SC19 Proceedings

The International Conference for High Performance Computing, Networking, Storage, and Analysis

Poster 36: Modeling Non-Determinism in HPC Applications


Advisor: Michela Taufer (University of Tennessee)

Abstract: As HPC applications migrate from the petascale systems of today to the exascale systems of tomorrow, the increasing need to embrace asynchronous, irregular, and dynamic communication patterns will lead to a corresponding decrease in application-level determinism. Two critical challenges emerge from this trend. First, unchecked non-determinism coupled with the non-associativity of floating-point arithmetic undermines numerical reproducibility of scientific applications. Second, the prevalence of non-determinism amplifies the cost of debugging, both in terms of computing resources and human effort.
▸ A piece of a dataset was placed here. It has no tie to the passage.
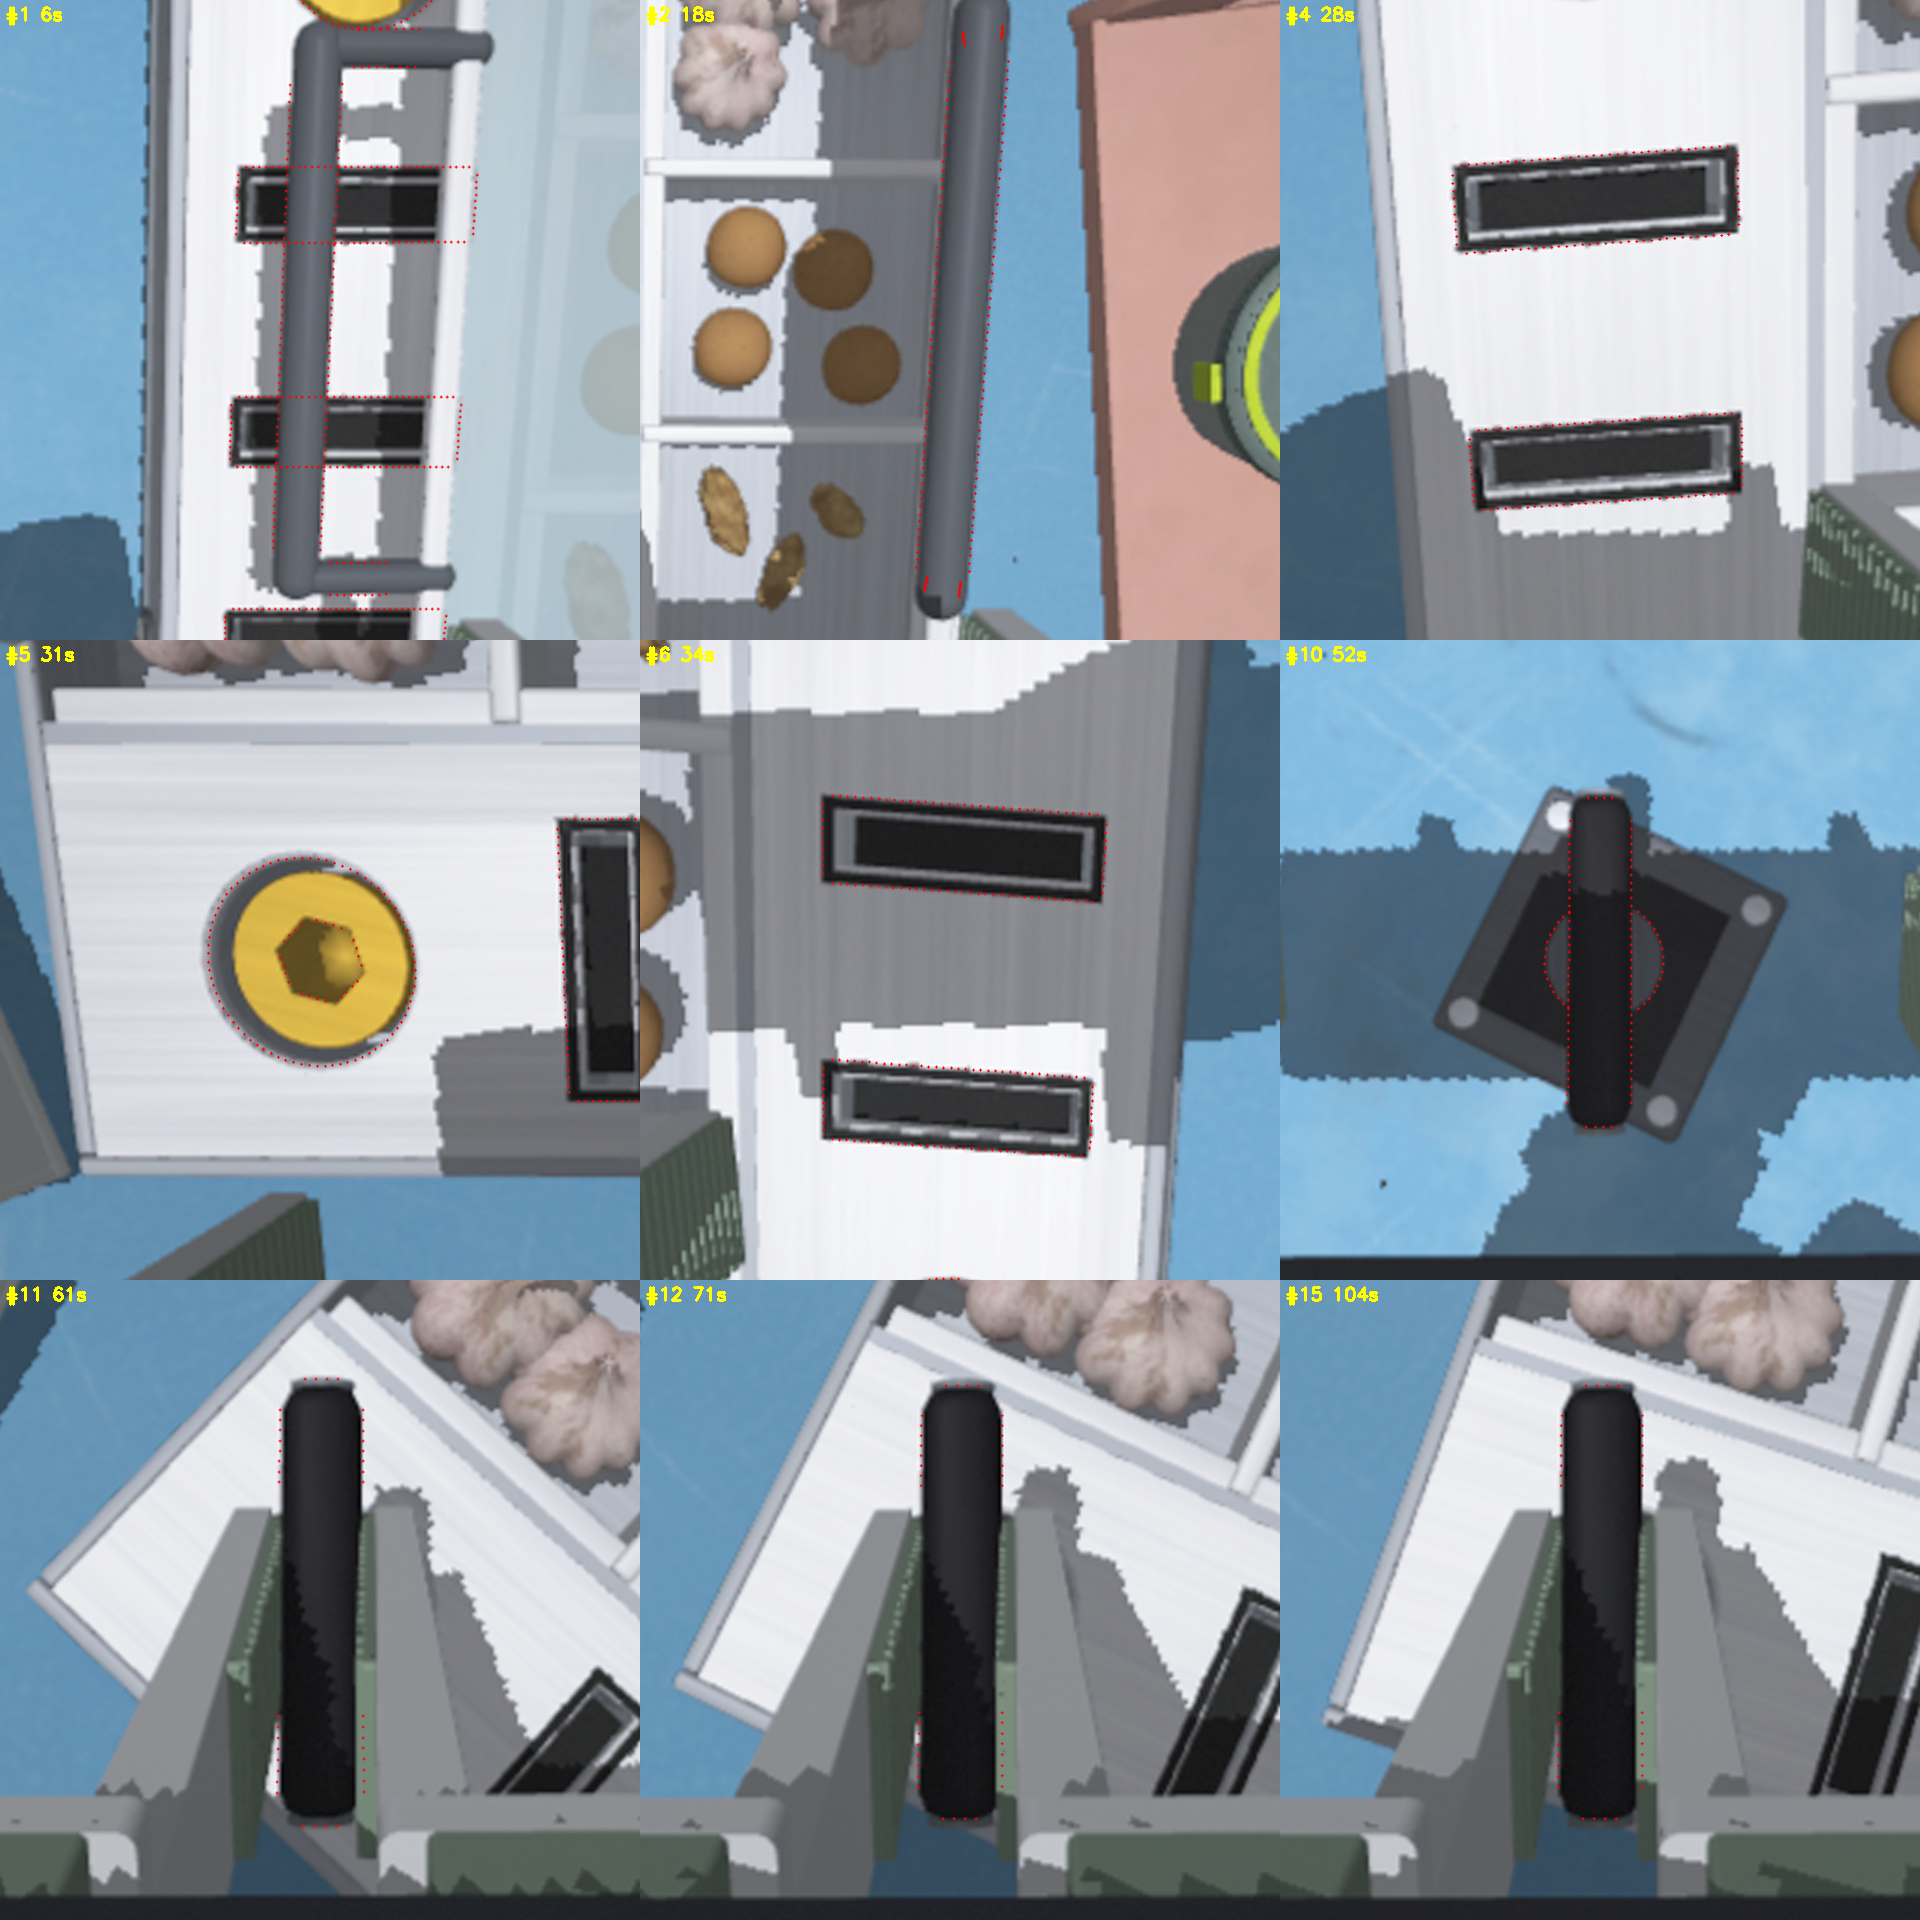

In this thesis, we present a modeling methodology to quantify and characterize communication non-determinism in parallel applications. Our methodology consists of three core components. First, we build graph-structured models of relevant communication events from execution traces. Second, we apply similarity metrics based on graph kernels to quantify run-to-run variability and thus identify the regions of executions where non-determinism manifests most prominently. Third, we leverage our notion of execution similarity to characterize applications via clustering, anomaly detection, and extraction of representative patterns of non-deterministic communication which we dub "non-determinism motifs". Our work will amplify the effectiveness of software tools that target mitigation or control of application-level non-determinism (e.g., record-and-replay tools) by providing them with a common metric for quantifying communication non-determinism in parallel applications and a common language for describing it.